Days 16–30 Quick technical fixes, Google Business Profile recommendations, priority page map and reporting baseline. Approval process, website vendor access, OEM or co-op constraints.
Days 31–60 Priority local, service, model, inventory and internal-linking improvements. Inventory priorities, fixed-ops goals, market competitors and lead-quality feedback.
Days 61–90 Performance review, leading indicators, CRM/source alignment and next-quarter SEO roadmap. Appointment feedback, service request quality, sold feedback where available.

SEO RFP Red Flags

  • The vendor promises guaranteed rankings or fast number-one results.
  • The vendor cannot explain SRPs, VDPs, fixed ops or dealership website platforms.
  • The proposal includes only blogs, backlinks and citations.
  • Reporting stops at rankings, impressions and sessions.
  • The agency wants to own Search Console, analytics or content assets.
  • The first 90 days are vague.
  • The proposal ignores website migration risk, technical SEO or CRM source quality.
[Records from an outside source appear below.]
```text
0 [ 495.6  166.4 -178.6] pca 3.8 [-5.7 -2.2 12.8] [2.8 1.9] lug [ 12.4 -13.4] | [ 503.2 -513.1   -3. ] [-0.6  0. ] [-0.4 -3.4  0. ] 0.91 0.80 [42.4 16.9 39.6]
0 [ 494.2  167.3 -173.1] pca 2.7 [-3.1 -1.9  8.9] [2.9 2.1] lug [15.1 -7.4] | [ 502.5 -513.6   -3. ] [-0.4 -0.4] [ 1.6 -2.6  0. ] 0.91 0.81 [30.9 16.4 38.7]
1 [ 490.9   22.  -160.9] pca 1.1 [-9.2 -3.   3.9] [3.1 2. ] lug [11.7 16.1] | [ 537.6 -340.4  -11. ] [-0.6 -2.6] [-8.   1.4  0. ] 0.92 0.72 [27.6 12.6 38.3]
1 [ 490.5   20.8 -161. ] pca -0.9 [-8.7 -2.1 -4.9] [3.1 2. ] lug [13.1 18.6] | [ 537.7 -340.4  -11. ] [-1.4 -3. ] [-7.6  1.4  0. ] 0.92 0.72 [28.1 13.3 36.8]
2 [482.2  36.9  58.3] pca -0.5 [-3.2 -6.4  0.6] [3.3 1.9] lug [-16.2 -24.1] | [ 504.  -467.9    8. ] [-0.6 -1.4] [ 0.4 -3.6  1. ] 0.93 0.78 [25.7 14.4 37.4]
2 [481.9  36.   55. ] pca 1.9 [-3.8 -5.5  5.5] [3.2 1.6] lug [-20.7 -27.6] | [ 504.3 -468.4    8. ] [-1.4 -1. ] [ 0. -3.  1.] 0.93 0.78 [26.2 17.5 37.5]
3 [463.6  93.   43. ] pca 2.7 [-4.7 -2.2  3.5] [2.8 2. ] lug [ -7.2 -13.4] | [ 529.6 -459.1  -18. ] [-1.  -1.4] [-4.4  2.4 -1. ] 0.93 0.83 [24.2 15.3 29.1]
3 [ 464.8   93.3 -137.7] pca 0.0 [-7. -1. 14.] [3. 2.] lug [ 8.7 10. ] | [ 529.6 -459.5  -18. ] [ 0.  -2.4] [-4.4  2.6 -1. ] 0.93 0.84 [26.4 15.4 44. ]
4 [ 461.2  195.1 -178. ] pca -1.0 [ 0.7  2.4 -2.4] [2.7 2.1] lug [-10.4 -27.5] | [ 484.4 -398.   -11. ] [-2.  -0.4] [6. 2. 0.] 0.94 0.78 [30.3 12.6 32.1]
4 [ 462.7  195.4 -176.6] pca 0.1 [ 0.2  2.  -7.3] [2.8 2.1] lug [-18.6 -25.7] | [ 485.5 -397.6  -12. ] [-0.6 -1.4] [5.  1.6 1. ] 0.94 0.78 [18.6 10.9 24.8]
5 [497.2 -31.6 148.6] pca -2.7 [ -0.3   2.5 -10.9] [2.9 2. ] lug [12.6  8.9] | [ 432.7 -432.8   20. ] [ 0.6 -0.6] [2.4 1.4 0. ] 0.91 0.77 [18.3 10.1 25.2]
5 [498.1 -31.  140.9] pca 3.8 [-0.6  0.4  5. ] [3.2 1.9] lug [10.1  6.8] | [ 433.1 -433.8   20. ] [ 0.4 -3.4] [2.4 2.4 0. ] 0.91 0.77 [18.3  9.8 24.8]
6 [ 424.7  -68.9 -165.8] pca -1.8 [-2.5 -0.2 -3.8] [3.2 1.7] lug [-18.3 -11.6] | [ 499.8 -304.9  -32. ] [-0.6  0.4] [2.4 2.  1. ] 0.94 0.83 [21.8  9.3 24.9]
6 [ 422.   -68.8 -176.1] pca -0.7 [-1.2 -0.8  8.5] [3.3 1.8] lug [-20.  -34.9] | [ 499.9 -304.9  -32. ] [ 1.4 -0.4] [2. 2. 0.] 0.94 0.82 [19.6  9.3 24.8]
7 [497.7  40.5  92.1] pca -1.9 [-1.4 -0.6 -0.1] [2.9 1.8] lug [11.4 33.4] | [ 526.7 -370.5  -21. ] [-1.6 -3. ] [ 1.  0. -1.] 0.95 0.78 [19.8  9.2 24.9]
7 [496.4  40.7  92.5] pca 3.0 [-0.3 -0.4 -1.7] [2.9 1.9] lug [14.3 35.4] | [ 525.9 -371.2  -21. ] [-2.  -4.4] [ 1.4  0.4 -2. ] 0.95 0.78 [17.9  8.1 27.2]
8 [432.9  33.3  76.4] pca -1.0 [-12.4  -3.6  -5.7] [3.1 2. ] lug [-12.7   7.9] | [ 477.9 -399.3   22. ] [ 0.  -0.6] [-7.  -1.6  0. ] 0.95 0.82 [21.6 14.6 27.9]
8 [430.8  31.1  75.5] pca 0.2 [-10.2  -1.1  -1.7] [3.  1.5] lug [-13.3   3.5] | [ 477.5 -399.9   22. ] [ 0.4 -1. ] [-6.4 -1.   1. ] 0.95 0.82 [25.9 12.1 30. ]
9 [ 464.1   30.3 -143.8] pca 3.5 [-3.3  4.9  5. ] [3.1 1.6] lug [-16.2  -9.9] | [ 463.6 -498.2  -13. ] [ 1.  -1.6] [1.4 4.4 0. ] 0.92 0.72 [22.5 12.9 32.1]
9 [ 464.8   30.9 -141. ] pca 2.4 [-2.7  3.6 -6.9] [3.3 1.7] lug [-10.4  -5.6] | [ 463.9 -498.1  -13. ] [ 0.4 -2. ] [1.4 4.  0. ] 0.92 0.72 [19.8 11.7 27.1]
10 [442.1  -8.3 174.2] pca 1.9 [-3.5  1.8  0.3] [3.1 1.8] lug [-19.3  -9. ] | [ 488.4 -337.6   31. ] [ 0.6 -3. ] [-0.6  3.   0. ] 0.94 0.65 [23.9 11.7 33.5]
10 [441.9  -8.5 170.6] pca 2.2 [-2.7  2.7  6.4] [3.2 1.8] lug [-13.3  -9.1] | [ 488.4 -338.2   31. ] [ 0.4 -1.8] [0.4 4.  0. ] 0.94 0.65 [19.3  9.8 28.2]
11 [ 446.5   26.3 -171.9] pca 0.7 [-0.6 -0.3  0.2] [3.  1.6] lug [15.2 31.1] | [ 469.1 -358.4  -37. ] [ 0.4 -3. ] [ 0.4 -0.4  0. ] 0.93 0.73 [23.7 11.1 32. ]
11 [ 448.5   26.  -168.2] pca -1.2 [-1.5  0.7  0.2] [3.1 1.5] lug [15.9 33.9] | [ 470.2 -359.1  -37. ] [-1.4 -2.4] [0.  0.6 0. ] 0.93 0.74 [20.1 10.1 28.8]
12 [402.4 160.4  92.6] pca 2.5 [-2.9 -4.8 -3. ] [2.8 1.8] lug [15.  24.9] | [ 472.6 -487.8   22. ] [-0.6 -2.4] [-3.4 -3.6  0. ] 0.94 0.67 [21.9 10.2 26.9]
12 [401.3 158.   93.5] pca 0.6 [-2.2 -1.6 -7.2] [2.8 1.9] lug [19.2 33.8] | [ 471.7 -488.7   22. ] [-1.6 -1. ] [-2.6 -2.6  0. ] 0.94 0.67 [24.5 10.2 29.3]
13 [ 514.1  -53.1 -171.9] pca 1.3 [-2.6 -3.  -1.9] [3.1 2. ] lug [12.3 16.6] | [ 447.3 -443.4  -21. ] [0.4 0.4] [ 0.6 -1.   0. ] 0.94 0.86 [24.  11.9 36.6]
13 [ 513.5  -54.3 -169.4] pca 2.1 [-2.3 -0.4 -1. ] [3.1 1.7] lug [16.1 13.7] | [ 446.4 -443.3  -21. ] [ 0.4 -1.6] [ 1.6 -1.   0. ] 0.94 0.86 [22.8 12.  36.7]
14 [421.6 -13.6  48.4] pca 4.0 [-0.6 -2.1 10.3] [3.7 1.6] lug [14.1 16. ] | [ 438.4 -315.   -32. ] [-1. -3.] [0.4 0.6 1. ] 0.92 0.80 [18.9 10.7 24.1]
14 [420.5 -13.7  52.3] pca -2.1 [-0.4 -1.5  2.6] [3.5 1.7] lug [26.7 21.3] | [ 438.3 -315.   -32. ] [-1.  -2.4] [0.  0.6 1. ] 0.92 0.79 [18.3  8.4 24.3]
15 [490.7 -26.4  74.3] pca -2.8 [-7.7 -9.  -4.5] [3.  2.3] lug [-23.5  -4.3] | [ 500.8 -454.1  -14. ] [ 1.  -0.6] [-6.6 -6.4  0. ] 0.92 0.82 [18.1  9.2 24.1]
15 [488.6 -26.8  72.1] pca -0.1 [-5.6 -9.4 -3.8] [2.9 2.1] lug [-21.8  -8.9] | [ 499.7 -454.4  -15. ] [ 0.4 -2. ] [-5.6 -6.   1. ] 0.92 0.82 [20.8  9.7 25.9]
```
Related SEO and Marketing Resources

Frequently Asked Questions About Dealer SEO RFPs

What is a dealer SEO RFP?

A dealer SEO RFP is a request for proposal that helps a dealership compare SEO vendors by dealership specialization, local SEO, inventory SEO, fixed-ops SEO, technical SEO, reporting, ownership and first-90-day execution.

What should a dealership ask an SEO agency?

A dealership should ask how the agency handles Google Business Profile visibility, SRPs, VDPs, fixed ops, website technical SEO, migrations, reporting, CRM source quality, asset ownership and first-90-day priorities.

How should a dealer score SEO vendors?

Dealers should score vendors by dealership specialization, local SEO depth, inventory SEO depth, fixed-ops SEO, technical SEO, reporting quality, website vendor coordination, first-90-day plan and ownership terms.

Should SEO RFPs include CRM and attribution questions?

Yes. SEO reports should connect organic search to calls, forms, appointments, VDP entrances, service requests and CRM source quality where possible. Rankings alone are not enough for dealership leadership.

What is the biggest SEO RFP mistake?

The biggest mistake is asking for generic SEO deliverables instead of dealership-specific outcomes. A useful RFP should test whether the vendor understands local search, inventory pages, fixed ops, dealer website platforms and commercial reporting.